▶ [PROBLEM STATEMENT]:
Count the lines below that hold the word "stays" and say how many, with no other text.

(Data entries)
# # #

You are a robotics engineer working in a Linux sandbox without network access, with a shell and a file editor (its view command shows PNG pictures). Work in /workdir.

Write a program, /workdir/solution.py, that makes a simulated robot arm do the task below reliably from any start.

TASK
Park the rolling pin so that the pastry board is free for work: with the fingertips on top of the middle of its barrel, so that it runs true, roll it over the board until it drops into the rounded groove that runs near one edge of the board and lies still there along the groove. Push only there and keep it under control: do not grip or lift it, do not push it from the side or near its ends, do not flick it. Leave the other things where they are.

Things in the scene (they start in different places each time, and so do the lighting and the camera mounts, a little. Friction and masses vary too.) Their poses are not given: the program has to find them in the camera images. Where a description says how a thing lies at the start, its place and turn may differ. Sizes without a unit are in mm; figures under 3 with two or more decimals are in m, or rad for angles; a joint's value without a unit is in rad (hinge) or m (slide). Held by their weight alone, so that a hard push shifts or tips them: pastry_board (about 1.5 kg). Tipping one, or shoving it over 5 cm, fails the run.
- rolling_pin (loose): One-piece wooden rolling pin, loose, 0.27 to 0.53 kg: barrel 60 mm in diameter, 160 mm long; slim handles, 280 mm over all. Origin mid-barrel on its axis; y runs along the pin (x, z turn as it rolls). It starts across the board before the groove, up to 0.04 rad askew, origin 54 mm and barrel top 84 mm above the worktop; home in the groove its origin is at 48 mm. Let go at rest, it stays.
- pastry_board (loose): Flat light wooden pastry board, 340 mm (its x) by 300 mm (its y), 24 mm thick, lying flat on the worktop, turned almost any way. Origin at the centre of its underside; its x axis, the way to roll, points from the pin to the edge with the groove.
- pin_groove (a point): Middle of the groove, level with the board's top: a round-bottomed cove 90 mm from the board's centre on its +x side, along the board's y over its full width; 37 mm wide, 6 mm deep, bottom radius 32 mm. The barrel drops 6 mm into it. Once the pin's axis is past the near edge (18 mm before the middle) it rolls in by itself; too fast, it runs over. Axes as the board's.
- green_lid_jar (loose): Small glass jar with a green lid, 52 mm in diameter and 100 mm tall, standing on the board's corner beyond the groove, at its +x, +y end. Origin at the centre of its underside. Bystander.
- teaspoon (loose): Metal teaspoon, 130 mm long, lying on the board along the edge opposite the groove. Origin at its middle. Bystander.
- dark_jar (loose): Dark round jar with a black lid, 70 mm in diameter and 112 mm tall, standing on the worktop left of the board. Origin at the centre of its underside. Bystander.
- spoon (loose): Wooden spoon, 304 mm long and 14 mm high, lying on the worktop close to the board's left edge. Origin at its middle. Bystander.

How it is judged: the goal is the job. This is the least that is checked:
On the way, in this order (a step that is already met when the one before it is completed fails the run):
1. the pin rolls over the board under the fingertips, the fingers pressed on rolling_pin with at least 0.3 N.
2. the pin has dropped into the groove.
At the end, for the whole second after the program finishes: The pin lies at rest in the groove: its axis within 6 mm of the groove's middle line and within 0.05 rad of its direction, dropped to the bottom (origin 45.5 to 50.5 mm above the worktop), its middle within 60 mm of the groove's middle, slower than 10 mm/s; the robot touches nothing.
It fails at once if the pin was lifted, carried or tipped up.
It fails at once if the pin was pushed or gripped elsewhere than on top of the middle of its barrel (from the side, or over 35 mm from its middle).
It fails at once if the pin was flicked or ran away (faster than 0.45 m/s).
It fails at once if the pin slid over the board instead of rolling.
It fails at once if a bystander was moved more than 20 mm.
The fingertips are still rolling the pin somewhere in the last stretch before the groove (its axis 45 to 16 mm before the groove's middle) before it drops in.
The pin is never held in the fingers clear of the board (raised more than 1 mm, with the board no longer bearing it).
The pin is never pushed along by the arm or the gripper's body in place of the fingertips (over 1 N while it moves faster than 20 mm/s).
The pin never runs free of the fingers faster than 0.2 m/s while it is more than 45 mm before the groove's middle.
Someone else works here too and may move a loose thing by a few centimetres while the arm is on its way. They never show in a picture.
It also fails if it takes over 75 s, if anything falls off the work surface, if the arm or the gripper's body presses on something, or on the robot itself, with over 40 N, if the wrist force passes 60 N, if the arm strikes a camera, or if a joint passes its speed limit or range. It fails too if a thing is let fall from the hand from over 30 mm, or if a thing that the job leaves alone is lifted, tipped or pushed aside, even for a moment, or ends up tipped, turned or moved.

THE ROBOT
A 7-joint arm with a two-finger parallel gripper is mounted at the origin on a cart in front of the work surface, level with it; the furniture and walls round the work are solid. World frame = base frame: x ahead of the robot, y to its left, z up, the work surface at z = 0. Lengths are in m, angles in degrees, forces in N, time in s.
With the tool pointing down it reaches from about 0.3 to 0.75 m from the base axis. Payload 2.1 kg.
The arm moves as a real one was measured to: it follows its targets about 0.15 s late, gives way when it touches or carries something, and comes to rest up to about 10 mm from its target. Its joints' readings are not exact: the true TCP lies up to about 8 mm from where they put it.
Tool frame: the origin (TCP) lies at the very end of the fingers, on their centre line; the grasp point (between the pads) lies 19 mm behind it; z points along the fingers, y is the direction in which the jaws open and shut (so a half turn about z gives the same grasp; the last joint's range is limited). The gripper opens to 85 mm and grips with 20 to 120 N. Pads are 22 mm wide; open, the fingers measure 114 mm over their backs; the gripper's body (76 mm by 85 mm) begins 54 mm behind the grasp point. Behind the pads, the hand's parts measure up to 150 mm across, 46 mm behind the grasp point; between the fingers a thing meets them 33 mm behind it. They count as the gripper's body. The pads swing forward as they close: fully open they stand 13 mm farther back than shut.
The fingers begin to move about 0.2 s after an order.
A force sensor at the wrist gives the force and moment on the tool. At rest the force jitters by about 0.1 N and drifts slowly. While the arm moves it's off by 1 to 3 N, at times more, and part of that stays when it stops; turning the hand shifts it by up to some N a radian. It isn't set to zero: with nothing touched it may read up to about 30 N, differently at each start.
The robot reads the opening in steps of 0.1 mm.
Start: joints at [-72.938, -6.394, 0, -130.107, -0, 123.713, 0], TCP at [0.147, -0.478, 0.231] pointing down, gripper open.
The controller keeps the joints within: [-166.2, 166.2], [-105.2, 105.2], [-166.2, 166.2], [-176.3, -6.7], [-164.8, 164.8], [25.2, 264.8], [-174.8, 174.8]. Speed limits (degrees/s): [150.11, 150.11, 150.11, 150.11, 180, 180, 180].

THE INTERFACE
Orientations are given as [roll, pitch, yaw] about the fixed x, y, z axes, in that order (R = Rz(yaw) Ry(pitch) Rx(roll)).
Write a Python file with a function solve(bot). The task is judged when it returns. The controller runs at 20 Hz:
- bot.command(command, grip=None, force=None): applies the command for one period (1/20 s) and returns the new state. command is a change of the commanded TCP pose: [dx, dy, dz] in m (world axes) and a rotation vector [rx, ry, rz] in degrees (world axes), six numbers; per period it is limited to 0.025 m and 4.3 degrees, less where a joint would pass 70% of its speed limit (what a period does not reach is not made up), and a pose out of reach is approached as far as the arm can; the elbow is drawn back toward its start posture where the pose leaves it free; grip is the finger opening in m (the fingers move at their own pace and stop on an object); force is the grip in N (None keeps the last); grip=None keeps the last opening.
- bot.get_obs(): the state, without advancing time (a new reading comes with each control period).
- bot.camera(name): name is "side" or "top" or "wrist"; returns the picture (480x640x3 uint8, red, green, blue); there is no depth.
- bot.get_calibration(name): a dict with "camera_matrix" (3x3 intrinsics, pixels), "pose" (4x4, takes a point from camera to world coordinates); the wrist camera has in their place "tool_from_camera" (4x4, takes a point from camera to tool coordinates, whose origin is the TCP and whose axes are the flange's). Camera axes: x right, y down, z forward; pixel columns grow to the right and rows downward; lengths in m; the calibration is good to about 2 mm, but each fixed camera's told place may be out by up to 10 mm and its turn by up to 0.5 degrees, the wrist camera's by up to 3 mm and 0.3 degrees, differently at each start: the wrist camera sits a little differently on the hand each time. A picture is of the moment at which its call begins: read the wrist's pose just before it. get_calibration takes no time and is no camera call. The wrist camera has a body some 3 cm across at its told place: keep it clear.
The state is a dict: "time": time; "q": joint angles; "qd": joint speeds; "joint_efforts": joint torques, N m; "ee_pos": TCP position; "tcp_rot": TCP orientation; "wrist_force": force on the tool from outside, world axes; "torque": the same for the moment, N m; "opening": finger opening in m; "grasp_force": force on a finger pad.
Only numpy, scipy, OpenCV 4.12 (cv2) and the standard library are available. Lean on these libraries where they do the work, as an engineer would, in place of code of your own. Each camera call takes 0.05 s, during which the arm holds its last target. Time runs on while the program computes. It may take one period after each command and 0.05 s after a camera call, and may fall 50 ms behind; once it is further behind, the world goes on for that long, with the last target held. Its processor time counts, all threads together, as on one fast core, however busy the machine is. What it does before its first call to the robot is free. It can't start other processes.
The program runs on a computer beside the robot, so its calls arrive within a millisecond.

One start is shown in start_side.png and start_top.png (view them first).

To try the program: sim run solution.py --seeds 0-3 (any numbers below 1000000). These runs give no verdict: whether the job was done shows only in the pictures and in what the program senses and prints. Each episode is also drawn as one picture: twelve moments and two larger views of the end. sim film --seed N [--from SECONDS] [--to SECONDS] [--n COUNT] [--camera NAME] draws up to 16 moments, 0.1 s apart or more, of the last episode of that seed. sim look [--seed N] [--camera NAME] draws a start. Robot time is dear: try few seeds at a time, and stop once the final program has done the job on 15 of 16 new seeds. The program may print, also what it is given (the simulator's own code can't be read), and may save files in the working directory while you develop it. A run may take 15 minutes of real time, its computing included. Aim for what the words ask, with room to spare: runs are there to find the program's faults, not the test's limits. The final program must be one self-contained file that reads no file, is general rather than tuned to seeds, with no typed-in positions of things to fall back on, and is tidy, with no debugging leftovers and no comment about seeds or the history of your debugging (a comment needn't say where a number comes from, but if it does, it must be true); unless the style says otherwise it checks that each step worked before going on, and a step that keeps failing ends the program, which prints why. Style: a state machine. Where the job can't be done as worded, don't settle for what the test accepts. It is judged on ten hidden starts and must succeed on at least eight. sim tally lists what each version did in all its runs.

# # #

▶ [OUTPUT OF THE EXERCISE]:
2